As community-led global networks, we have repeatedly expressed these concerns to the International AIDS Society to no effect. Time and time again, the International AIDS Society has opted to take decisions about the frequency and location of their conferences without regard to resource disparities at the local and global levels. It continues with closed bidding processes that ignore background policy and legal environments, which make it unsafe for members of our communities to attend.

Under different circumstances, we would be enthusiastically rallying behind the International AIDS Society as an equal partner in our collective work to end AIDS. Instead, we are compelled to question the wisdom behind bringing international conferences to countries that bar the participation of critical community partners. We must also question the desire to bring multi-million-dollar conference productions to resource rich cities without proactive plans for addressing gross HIV disparities that persist at the local and global levels. The International AIDS Society’s opaque decision-making about the frequency, location, and size of its conferences jeopardizes meaningful partnerships with communities most impacted by HIV, therefore undermining its credibility as a leader in the global HIV response.

While we remain committed to supporting the advocates, researchers, and implementers who will gather together for knowledge exchange and advancement, strategic planning, and advocacy action at appropriate and considered fora, we cannot condone decisions that intentionally or unintentionally leave anyone behind. Therefore, we call on the International AIDS Society to:

  • Meet with local activists in Oakland, San Francisco and the U.S. to hear and respond to their concerns about the decision to bring AIDS2020 to the Bay Area.
  • Provide a transparent and open explanation of how the site decision for AIDS2020 was made.
  • Reconsider its decision to bring AIDS2020 to San Francisco and Oakland, including a request to the San Francisco organizers, in a gesture of global solidarity, to use the resources they have mobilized to support a low or middle-income country to host the conference.
  • Engage communities worldwide in a thoughtful, transparent, and participatory exploration of the purpose for international HIV conferences in the present time and of alternative approaches for supporting scientific breakthroughs, critical information exchange, skills building, and opportunities for mobilization.
  • Commit to alternative models for producing International AIDS Conferences that are less expensive, less frequent, and purposefully in sync with critical policy and advocacy milestones or indicators set by the global HIV community, ultimately making it easier for cities in the global south to bid.
  • Create a public strategy to pro-actively engage with and ensure the participation of constituents who are most often left behind because of punitive legal and policy environments, including: lesbian, gay, bisexual and transgender people; people who use drugs; sex workers; people from majority Muslim countries; and people of color. This might include developing criteria for selecting host countries with optimal legal and policy environments to encourage safe and unhindered conference participation by all. 

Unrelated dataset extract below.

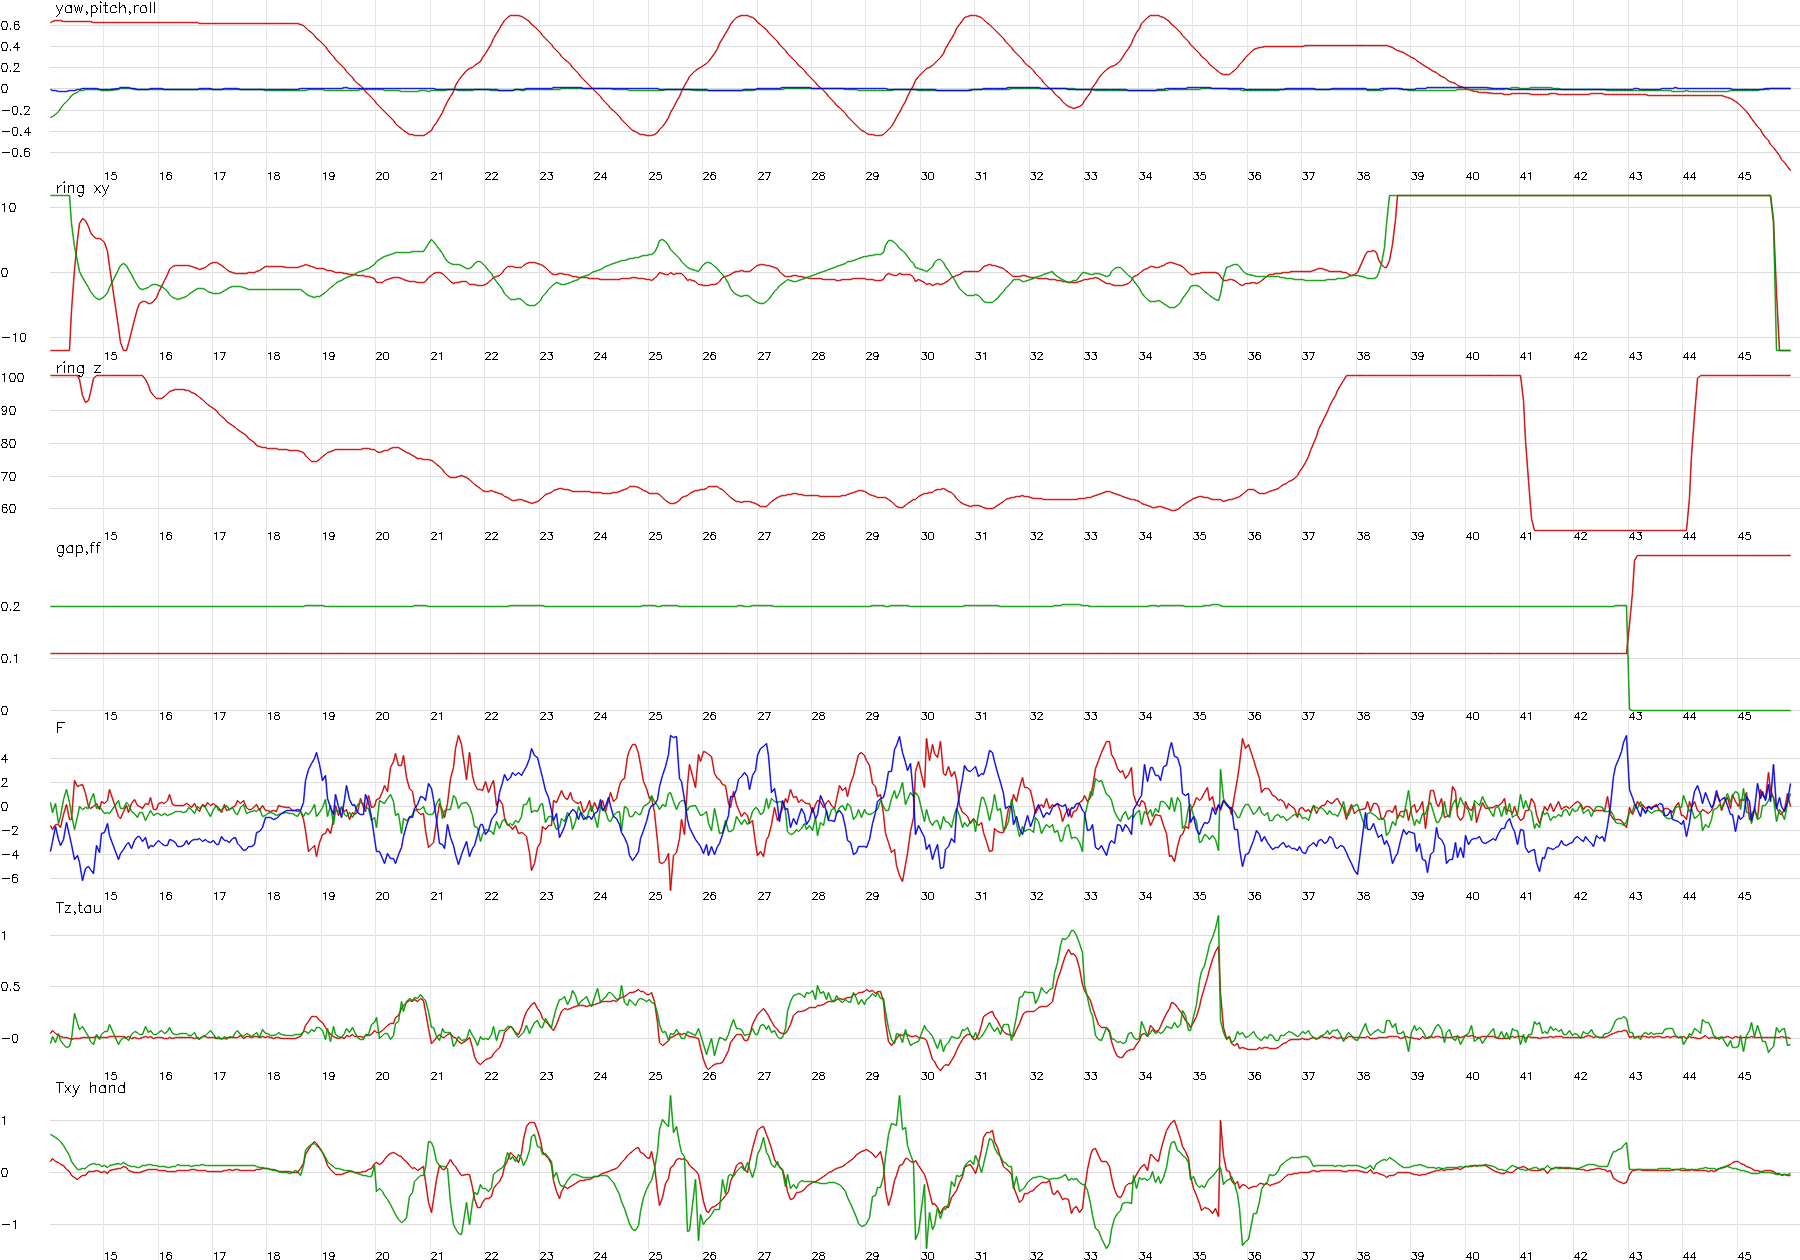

People living with and most affected by HIV need a global response that thoughtfully takes into account political, economic, social, policy, and legal developments that exacerbate the negative impacts of HIV. We need a modernized, forward-thinking, proactive, and progressive global HIV movement, not an AIDS Inc. that habitually recycles old ideas using outdated formats and fora. This can only be possible when community partners are equally engaged in the process of selecting formats and venues for such conferences.